Waning Gibbous Games just got their Kickstarter campaign for Larceny underway yesterday. They were kind enough to send me an advanced copy of the game to check out and share my thoughts about it with you.
So let’s take a look at this new party card game in this installment of TGN Reviews.
The copy that Waning Gibbous (love that name) sent to me is pre-production, so I won’t be commenting on the quality of the game contents since what I’ve got are not the final versions of things, but the gameplay is still the same.
Larceny can be played one of many ways. The “standard” style is much akin to Apples to Apples or Cards Against Humanity but with a 1920s Gangster twist. The Chief (the judge for the round) draws a card from the Score deck and two cards from the Catch deck. The Score in this instance is the object that The Crew (the other players) are trying to steal and The Catch is some sort of obstacle in the way. The players then select two cards from their hand made up of The Fix cards. The Fix are things to aid The Crew in bypassing The Catch and get The Score. The players place one Fix card next to each Catch. The Boss then looks at the cards played and picks the one they feel is the best to get past The Catch. The player who played The Fix that The Boss chooses gets The Catch card as a marker of scoring a point. If the same player’s cards are picked for both of The Catches, then they also get The Score as a bonus point.

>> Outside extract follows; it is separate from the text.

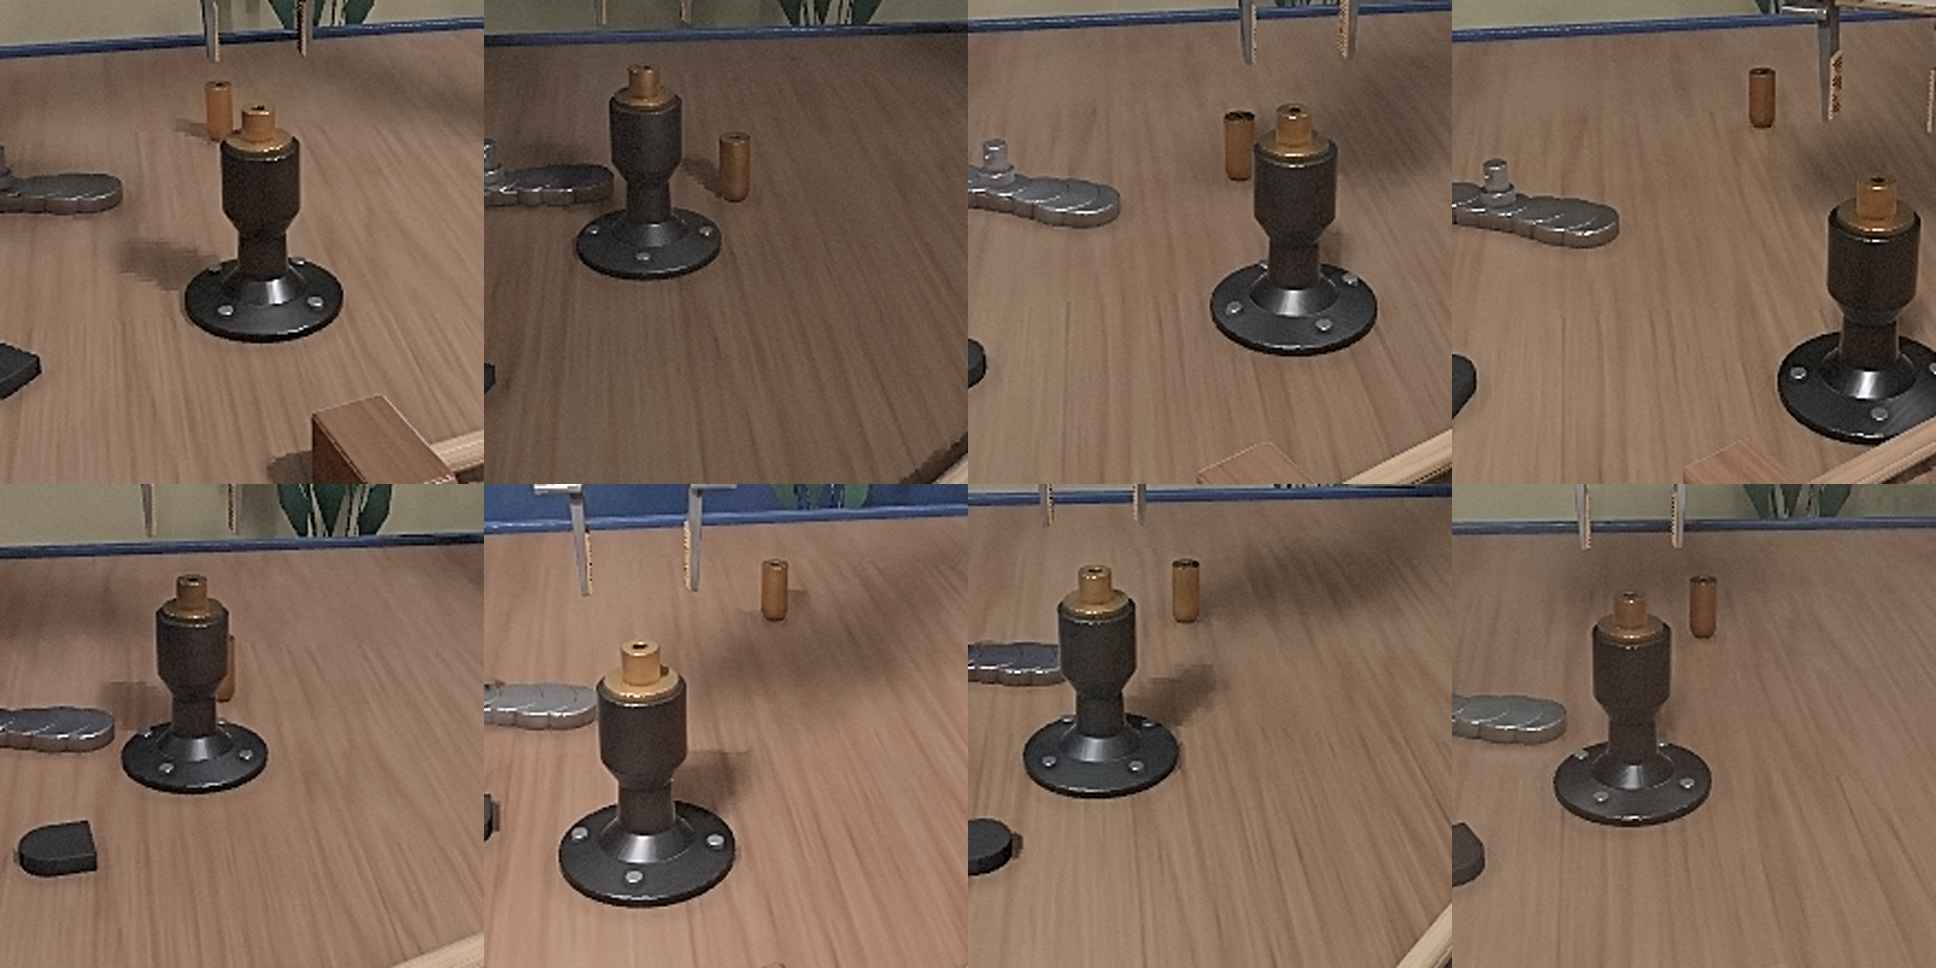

While the standard format is just fine, my group sort of mixed the next two variants together and mostly played that. These are “the best laid plans” and “the worst laid plans.” Instead of being a silent “The Boss just chooses” style, these two allow you to be a lot more creative with your heists and really set the game apart from other party card games. In this form, The Boss once again draws two Catch cards and one Score card and reveals them. Then, The Crew has a chance to look at their hand and picks between two to five Fix cards and places them in front of them, face down. The Boss then goes around the table and the Crew describes the heist they have in mind using the Fix cards they played. The Boss then picks which Crew member had the best (or worst) plan and gives them the Score card. As I mentioned, our group liked this version the most, as it ended up being the version that got people the most animated and some of the stories were pretty hilarious.
The next variant is closer to the original but with the twist that each member of The Crew only picks a single Fix for the two Catches that are put in play. Sometimes your choice may require a little explanation, but the one who gets the best match to taking out both obstacles gets away with the Score.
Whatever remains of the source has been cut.